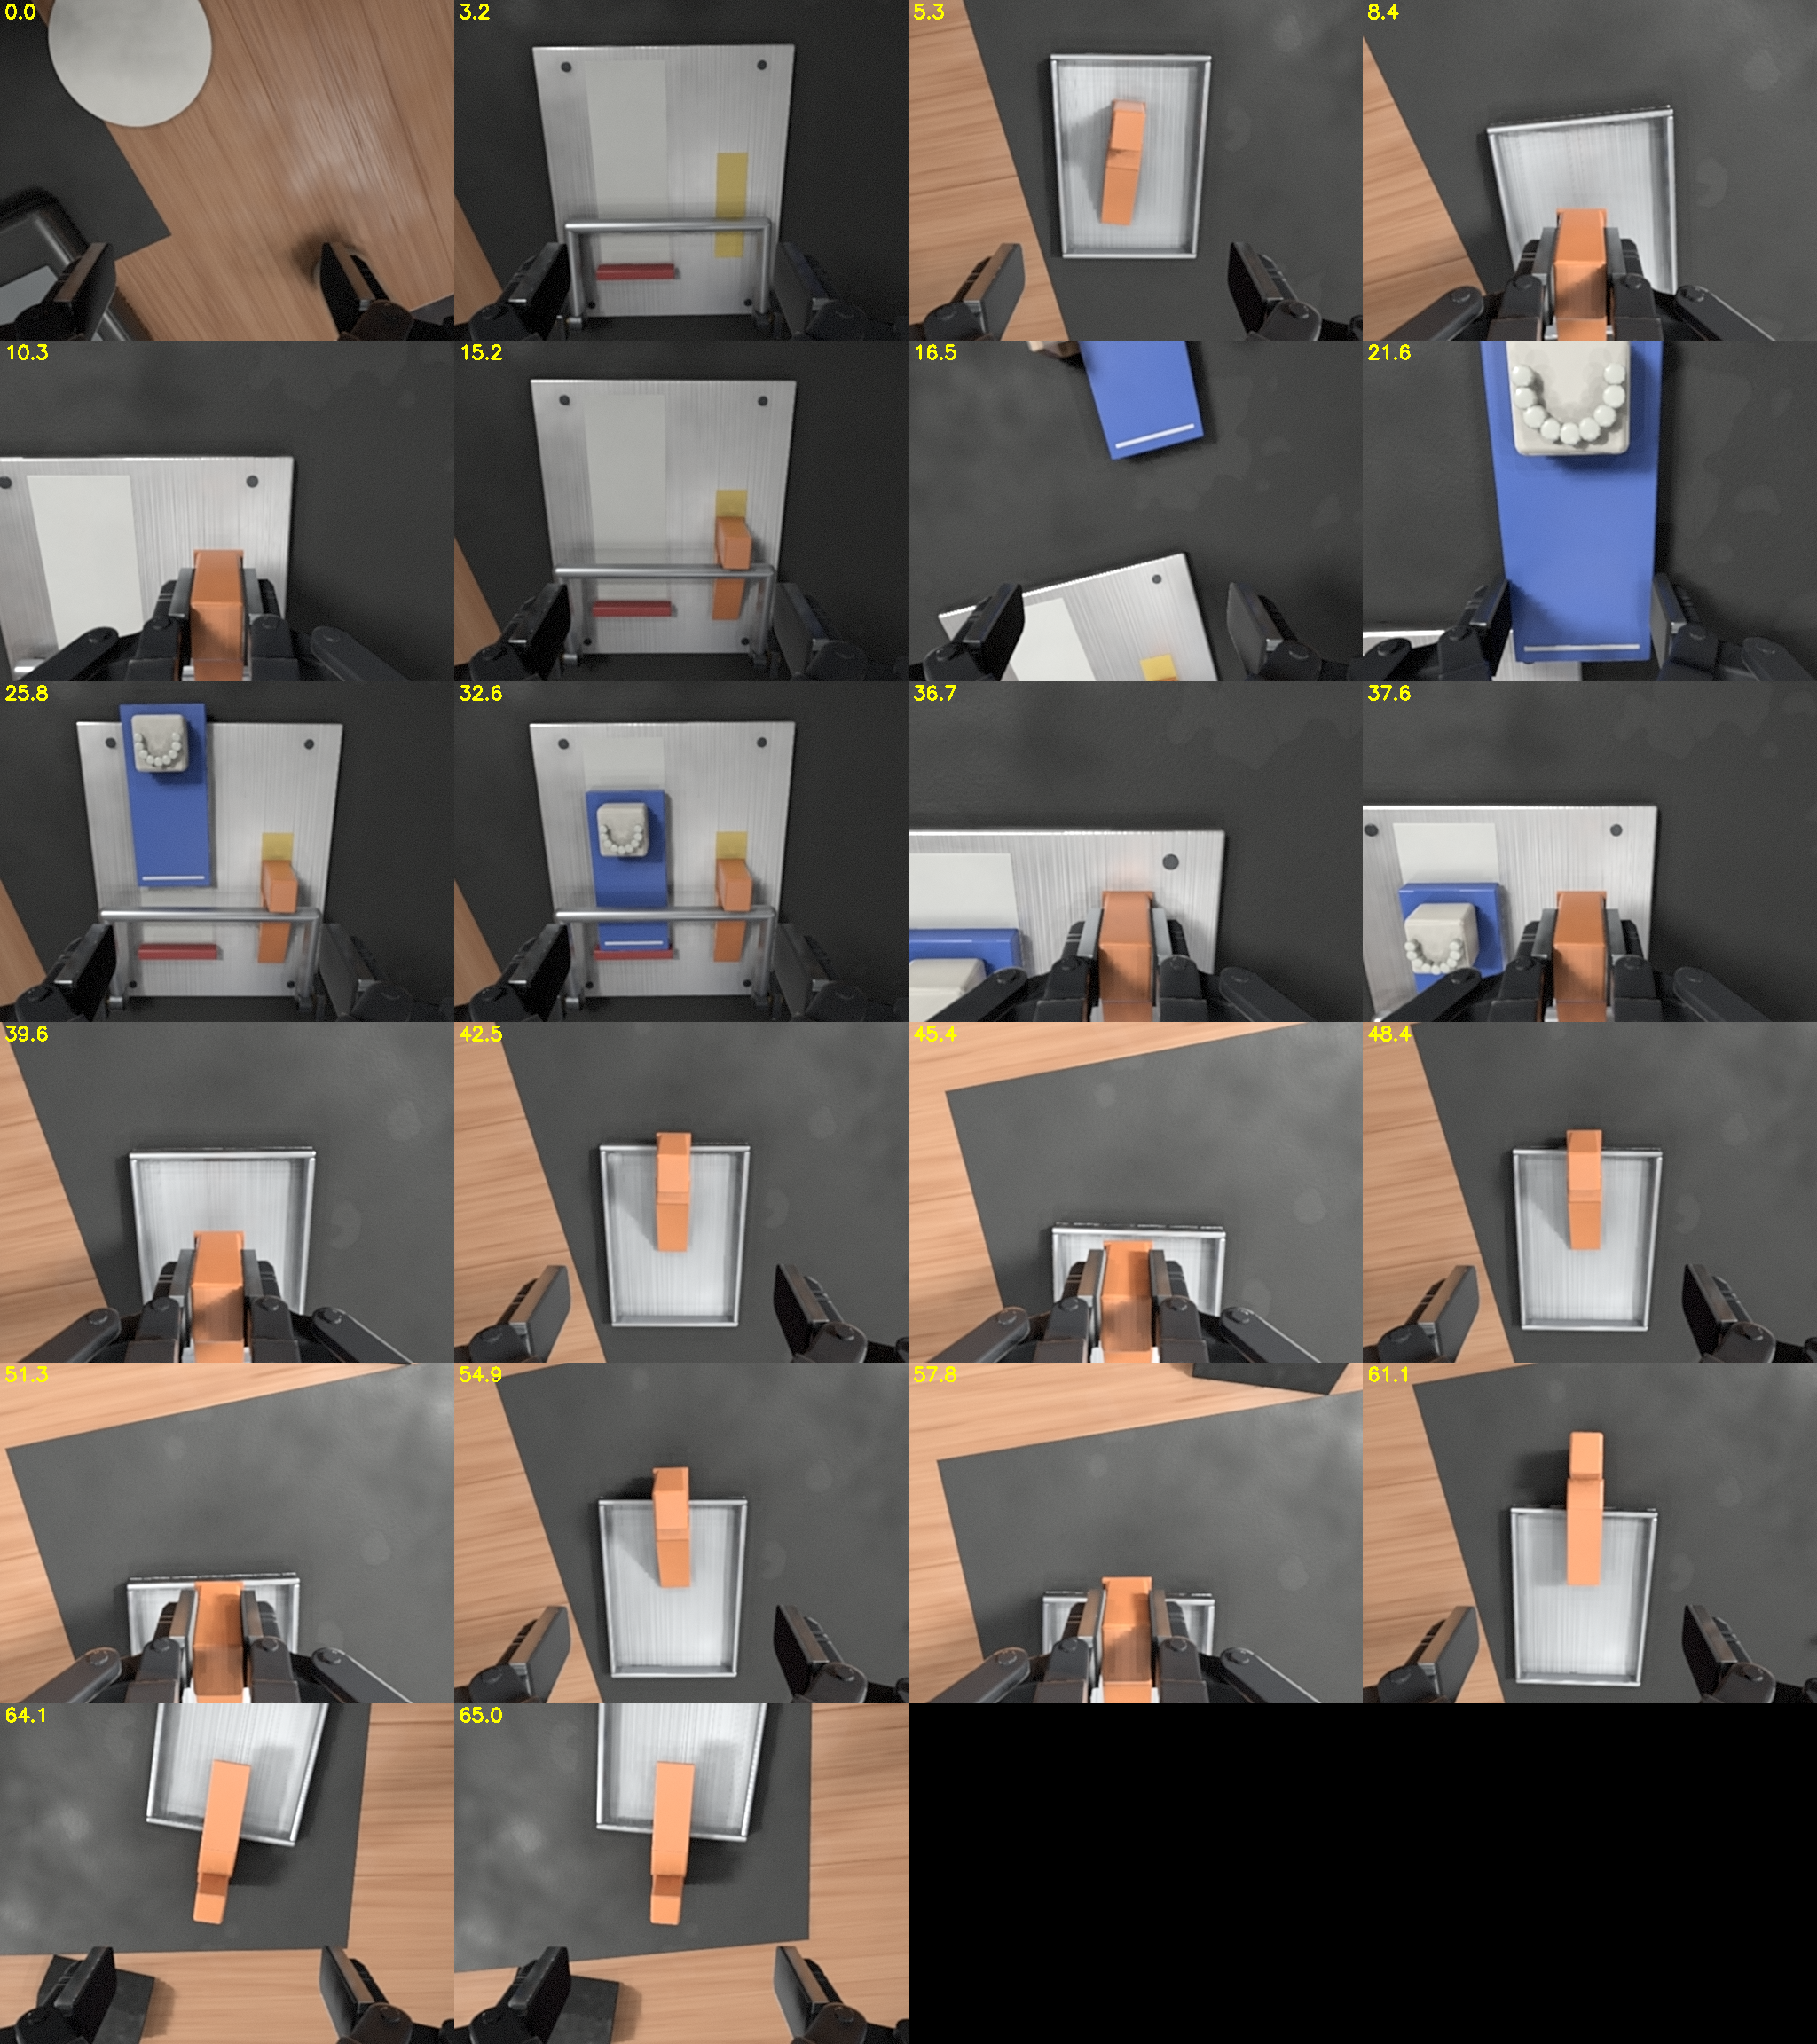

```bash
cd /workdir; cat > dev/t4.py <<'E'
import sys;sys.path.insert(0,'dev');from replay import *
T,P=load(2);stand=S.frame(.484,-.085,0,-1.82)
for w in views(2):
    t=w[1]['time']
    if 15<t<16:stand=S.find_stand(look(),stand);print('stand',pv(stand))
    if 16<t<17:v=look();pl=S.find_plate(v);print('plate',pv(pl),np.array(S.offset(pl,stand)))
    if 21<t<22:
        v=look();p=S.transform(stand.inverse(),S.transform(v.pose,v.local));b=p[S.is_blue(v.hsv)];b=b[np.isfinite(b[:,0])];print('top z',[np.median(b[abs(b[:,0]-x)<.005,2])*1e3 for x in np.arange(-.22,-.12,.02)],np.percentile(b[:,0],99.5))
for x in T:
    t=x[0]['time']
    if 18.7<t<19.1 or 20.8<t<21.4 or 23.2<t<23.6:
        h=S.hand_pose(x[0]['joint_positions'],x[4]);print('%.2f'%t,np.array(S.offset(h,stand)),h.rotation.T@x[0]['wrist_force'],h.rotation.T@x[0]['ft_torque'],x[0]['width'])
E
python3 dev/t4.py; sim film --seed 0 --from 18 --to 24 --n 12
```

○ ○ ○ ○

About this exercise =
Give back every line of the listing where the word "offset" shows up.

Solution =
    if 16<t<17:v=look();pl=S.find_plate(v);print('plate',pv(pl),np.array(S.offset(pl,stand)))
        h=S.hand_pose(x[0]['joint_positions'],x[4]);print('%.2f'%t,np.array(S.offset(h,stand)),h.rotation.T@x[0]['wrist_force'],h.rotation.T@x[0]['ft_torque'],x[0]['width'])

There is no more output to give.